Ousted Assad’s Family, Henchmen In The Dock

234radio.com 2025/1/22

In response to Syria’s brutal civil war, the family and officials of ousted president Bashar al-Assad are facing legal action in a number of nations, particularly France and Germany.

Here are some of the cases:

– France –

Assad, his brother Maher and two generals, Ghassan Abbas and Bassam al-Hassan, have been since November 14, 2023, the subjects of international arrest warrants issued by France.

They are accused of conspiring to commit war crimes and crimes against humanity as a result of the August 2013 chemical attacks.

The Paris appeals court’s arrest warrant for Assad was confirmed in June 2024, but prosecutors claimed in July that they had requested that the court’s highest court in France be reviewed in order to determine whether it was legitimate.

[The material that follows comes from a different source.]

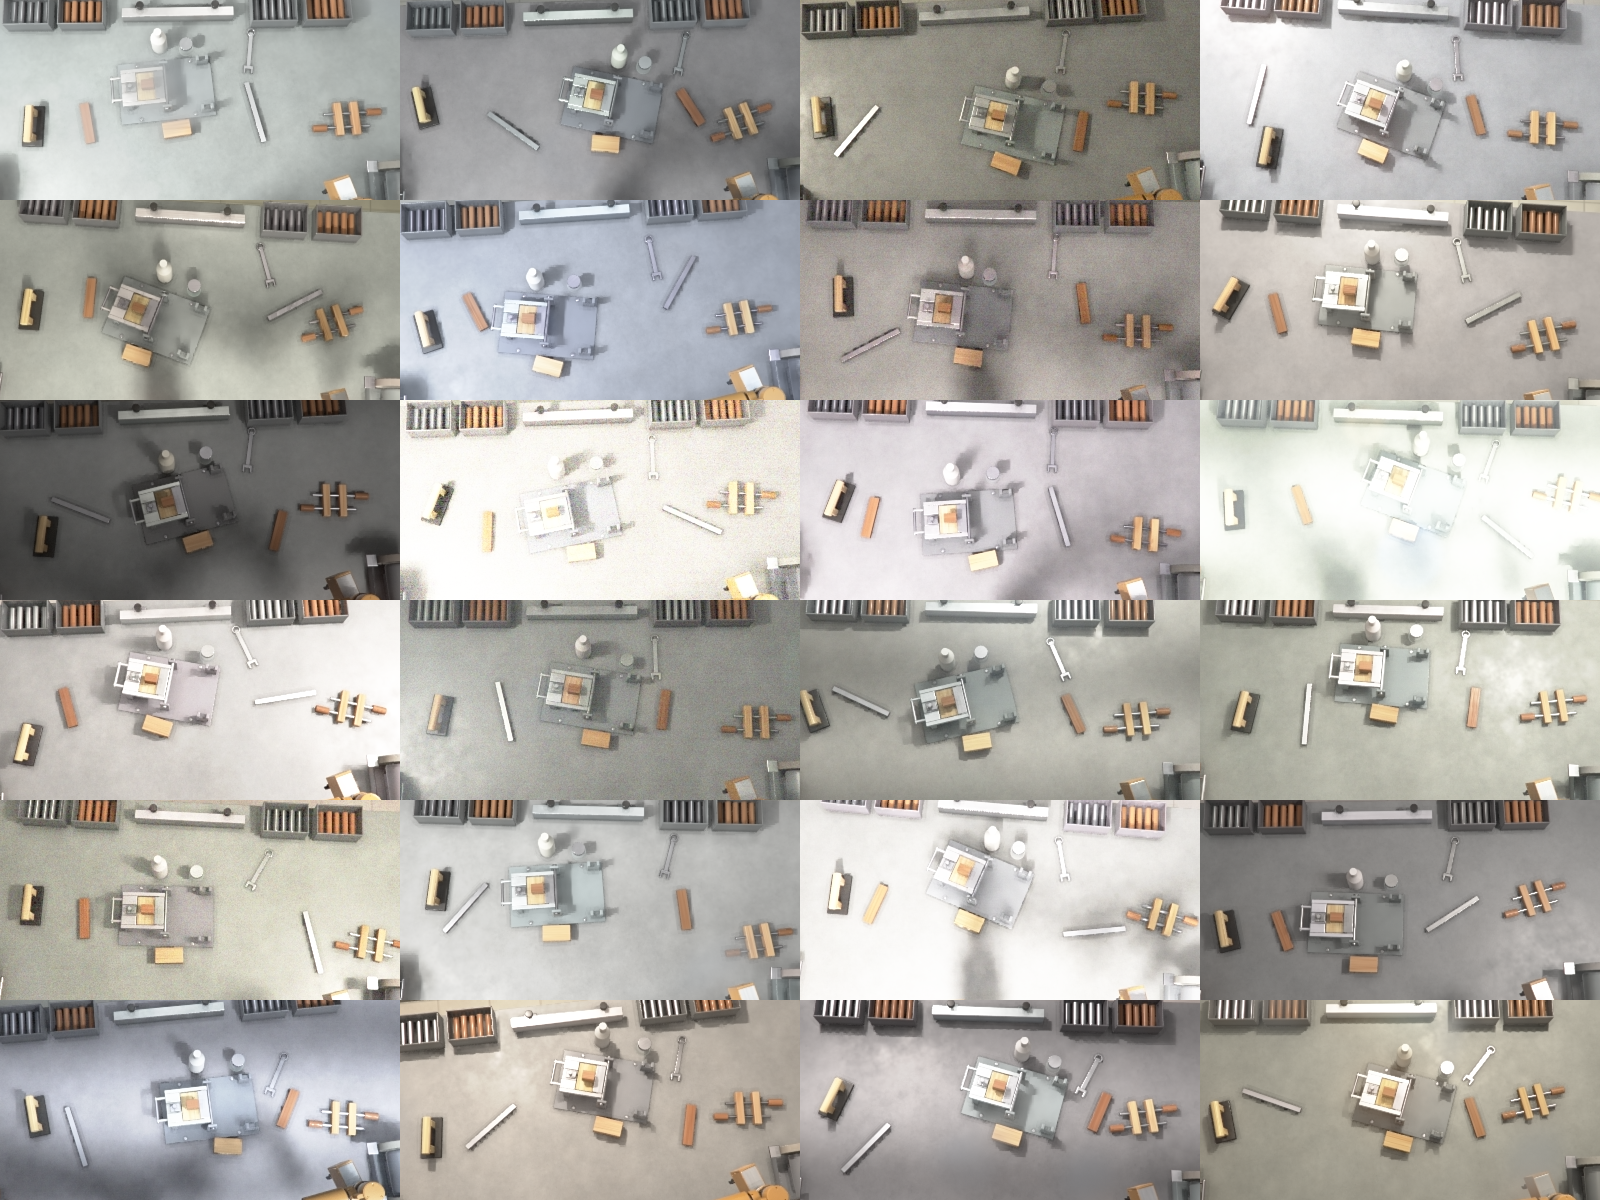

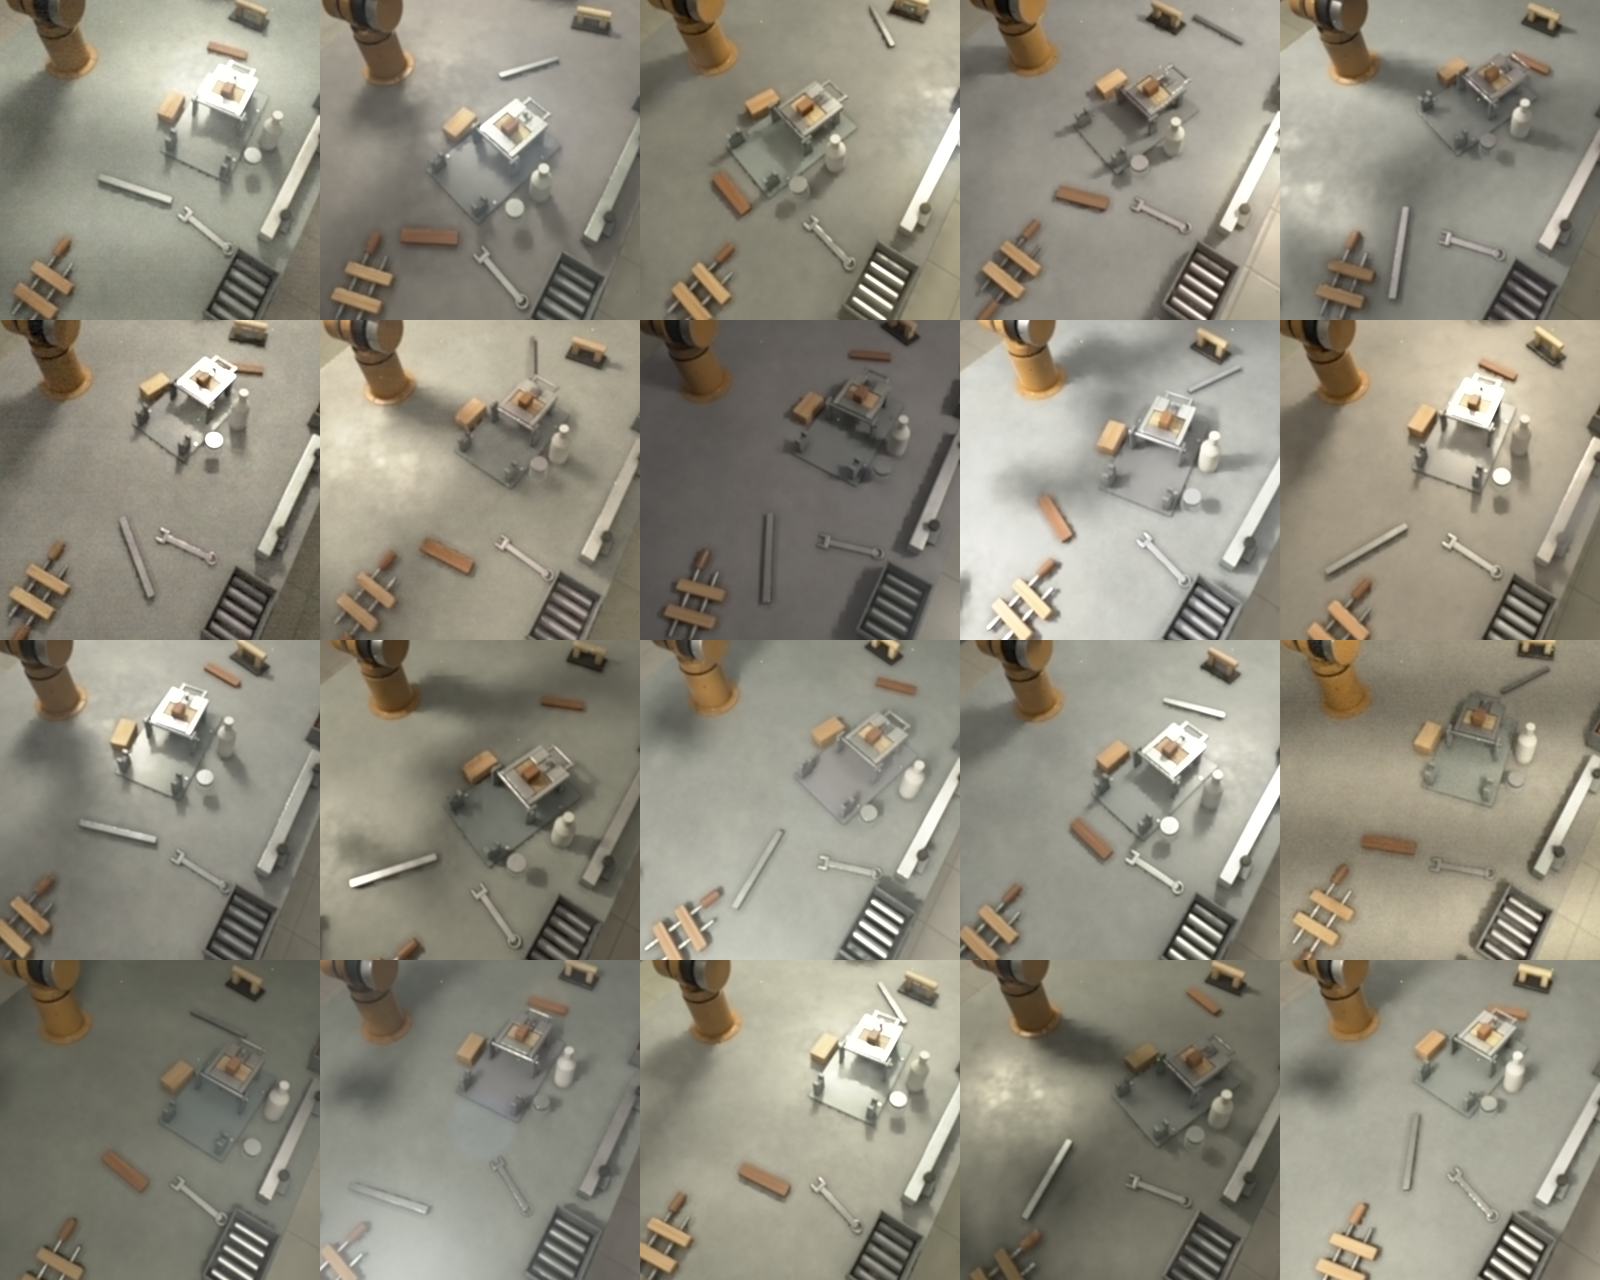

Four senior Syrian army officers are alleged to have ordered a 2017 bombardment that claimed the life of a French-Syrian civilian in the southern city of Daraa.

Fahd Jassem al-Freij, Ali Abdullah Ayoub, Ahmed Mohamed Balloul and Ali Safetli are all accused of war crimes.

In a landmark case, a Paris court in May of 2024 upheld the convictions of three top Syrian security officials for crimes against humanity and war crimes.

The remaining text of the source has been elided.